2) Mencegah kegemukan
3) Menurunkan lemak darah (kolesterol)
4) Mencegah tekanan darah tinggi
5) Mengurangi resiko penyakit jantung koroner
6) Meningkatkan kualitas hidup dan kemampuan kerja. (Nabyl, 2009)

b. Prinsip
Prinsip olah raga pada DM sama saja dengan prinsip olahraga secara umum,
yaitu memenuhi hal berikut ini (F.I.T.T) :
Frekuensi : jumlah olah raga perminggu sebaiknya dilakukan secara teratur
Intensitas : ringan dan sedang yaitu 60 % - 70% MHR
Time (durasi) : 30 – 60 menit
Tipe (jenis) : olahraga endurance (aerobic) unuk meningkatkan
kemampuan kardiorespirasi seperti jalan, jogging, berenang, dan bersepeda.
(Ilyas(2009), dalam Soegondo, hal 76)

c. Jenis
Jenis olah raga yang baik untuk pengidap DM adalah olah raga yang
memperbaiki kesegaran jasmani. Oleh karena itu harus dipilih jenis olah raga
yang memperbaiki semua komponen kesegaran jasmani yaitu yang memenuhi
ketahanan, kekuatan, kelenturan tubuh, keseimbangan, ketangkasan, tenaga dan
kecepatan.
Contoh jenis-jenis olah raga yang di anjurkan utuk penderita DM, adalah :
1) Jogging
2) Senam aerobic
3) Bersepeda
4) Berenang
5) Jalan santai
6) Senam kesehatan jasmani (SKJ)

Jenis olah raga yang tersebut di atas adalah olah raga yang bersifat :
1) Continuous
Latihan yang diberikan harus berkesinambungan, dilakukan terus menerus
tanpa berhenti. Contoh : bila dipilih jogging 30 menit, maka selama 30 menit
pengidap melakukan jogging tanpa istirahat.
2) Rhythmical
Latihan olah raga harus dipilih yang berirama, yaitu otot-otot berkontraksi
dan relaksasi secara teratur. Contoh : latihan ritmis adalah jalan kaki,
jogging, berenang, bersepeda, mendayung.
3) Intensity
Latihan olah raga yang dilakukan selang seling antara gerak cepat dan
lambat. Misalnya, jalan cepat diselingi jalan lambat, jogging diselingi jalan.
Dengan kegiatan yang bergantian pengidap dapat bernafas dengan lega tanpa
menghentikan latihan sama sekali.
4) Progressive
Latihan yang dilakukan harus berangsur-angsur dari sedikit ke latihan yang
lebih berat, secara bertahap. Jadi beban latihan olah raga dinaikan sedikit
demi sedikit sesuai dengan pencapaian latihan sebelumnya.
5) Endurance
Latihan daya tahan tubuh memperbaiki system kardiovaskuler. Oleh karena
itu sebelum ikut program latihan olah raga, terhadap pengidap harus
dilakukan pemeriksaan kardiovaskuler (Ilyas(2009), dalam Soegondo)

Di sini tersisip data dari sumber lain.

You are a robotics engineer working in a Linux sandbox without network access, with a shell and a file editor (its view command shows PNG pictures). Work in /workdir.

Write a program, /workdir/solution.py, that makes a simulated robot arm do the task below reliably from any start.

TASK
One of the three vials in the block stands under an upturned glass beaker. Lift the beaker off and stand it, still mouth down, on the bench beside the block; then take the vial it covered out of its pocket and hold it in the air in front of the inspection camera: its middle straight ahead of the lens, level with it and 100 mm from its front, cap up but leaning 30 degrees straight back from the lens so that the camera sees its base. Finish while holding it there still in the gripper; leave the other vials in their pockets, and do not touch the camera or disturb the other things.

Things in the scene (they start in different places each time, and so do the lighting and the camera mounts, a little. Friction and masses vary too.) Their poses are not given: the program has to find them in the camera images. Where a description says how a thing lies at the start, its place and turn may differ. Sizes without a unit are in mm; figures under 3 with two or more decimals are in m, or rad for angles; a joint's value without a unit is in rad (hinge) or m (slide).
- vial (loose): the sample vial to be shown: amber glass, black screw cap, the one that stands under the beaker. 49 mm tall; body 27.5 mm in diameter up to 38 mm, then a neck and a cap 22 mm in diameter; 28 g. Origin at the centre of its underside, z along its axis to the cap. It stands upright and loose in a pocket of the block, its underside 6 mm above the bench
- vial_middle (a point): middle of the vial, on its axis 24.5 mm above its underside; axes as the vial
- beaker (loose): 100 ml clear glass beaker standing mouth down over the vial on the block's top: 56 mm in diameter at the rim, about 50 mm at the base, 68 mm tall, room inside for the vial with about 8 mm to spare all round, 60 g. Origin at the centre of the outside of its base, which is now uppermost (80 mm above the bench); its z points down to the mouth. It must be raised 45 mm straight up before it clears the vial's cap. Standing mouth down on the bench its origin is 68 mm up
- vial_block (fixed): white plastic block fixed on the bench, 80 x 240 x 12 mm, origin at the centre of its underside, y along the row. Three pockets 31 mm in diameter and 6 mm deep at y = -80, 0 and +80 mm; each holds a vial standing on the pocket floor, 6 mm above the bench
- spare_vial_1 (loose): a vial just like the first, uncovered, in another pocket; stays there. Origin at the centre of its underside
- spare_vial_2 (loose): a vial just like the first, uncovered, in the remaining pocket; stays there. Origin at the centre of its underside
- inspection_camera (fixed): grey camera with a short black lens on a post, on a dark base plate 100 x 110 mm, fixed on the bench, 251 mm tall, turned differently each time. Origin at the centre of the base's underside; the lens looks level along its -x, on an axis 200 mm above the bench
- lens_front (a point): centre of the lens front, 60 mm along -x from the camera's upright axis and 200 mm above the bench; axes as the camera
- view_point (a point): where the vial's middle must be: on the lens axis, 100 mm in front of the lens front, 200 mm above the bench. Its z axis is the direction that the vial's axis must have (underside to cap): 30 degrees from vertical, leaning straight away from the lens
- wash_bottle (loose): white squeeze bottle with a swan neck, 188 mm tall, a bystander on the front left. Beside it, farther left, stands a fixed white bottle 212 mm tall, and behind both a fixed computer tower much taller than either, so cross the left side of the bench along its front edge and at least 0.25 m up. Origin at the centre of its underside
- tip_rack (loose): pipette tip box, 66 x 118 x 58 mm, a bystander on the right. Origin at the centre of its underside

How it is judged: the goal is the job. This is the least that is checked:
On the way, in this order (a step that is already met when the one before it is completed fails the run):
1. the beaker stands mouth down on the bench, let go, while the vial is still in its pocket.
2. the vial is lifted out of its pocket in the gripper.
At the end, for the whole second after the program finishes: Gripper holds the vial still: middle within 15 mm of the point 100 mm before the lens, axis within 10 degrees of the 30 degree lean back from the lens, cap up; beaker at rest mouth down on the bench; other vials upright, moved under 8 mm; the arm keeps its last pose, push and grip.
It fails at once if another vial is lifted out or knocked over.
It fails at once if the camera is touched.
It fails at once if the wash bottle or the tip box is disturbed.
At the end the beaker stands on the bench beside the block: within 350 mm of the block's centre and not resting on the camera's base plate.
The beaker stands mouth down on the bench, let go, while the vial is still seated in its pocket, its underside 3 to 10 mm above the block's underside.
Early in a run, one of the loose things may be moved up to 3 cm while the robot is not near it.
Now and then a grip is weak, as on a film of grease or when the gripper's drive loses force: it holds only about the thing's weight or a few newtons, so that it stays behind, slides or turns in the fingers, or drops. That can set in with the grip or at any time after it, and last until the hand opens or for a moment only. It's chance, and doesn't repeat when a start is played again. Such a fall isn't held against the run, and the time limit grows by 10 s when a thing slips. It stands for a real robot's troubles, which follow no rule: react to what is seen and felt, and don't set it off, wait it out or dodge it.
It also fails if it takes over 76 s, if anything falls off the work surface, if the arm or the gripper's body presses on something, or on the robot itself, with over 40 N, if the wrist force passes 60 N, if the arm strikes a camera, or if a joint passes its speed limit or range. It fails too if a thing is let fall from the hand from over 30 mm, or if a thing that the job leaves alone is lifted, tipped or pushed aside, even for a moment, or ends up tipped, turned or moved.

d. Tahap-tahap yang dilakukan setiap latihan menurut Ilyas (2009), dalam


Soegondo :
1) Pemanasan (warming up)
Mengurangi kemungkinan terjadinya akibat berolahraga. Lama pemanasan
cukup 5 – 10 menit.
2) Latihan inti (conditioning)
Pada tahap ini denyut nadi di usahakan mencapai target tekanan darah
normal agar latihan benar-benar bermanfaat. Bila target normal tidak
tercapai maka latihan tidak bermanfaat, bila melebihi normal akan
menimbulkan resiko yang tidak diinginkan.

3) Pendinginan (cooling-down)
Pendinginan dilakukan untuk mencegah terjadinya penimbunan asam laktat
yang dapat menimbulkan rasa nyeri pada otot, pusing, sesudah berolah raga.
Lama pendinginan kurang lebih 5-10 menit hingga denyut nadi mendekati
denyut nadi istirahat.
4) Peregangan (stretching)
Untuk melemaskan dan melenturkan otot-otot yang masih teregang.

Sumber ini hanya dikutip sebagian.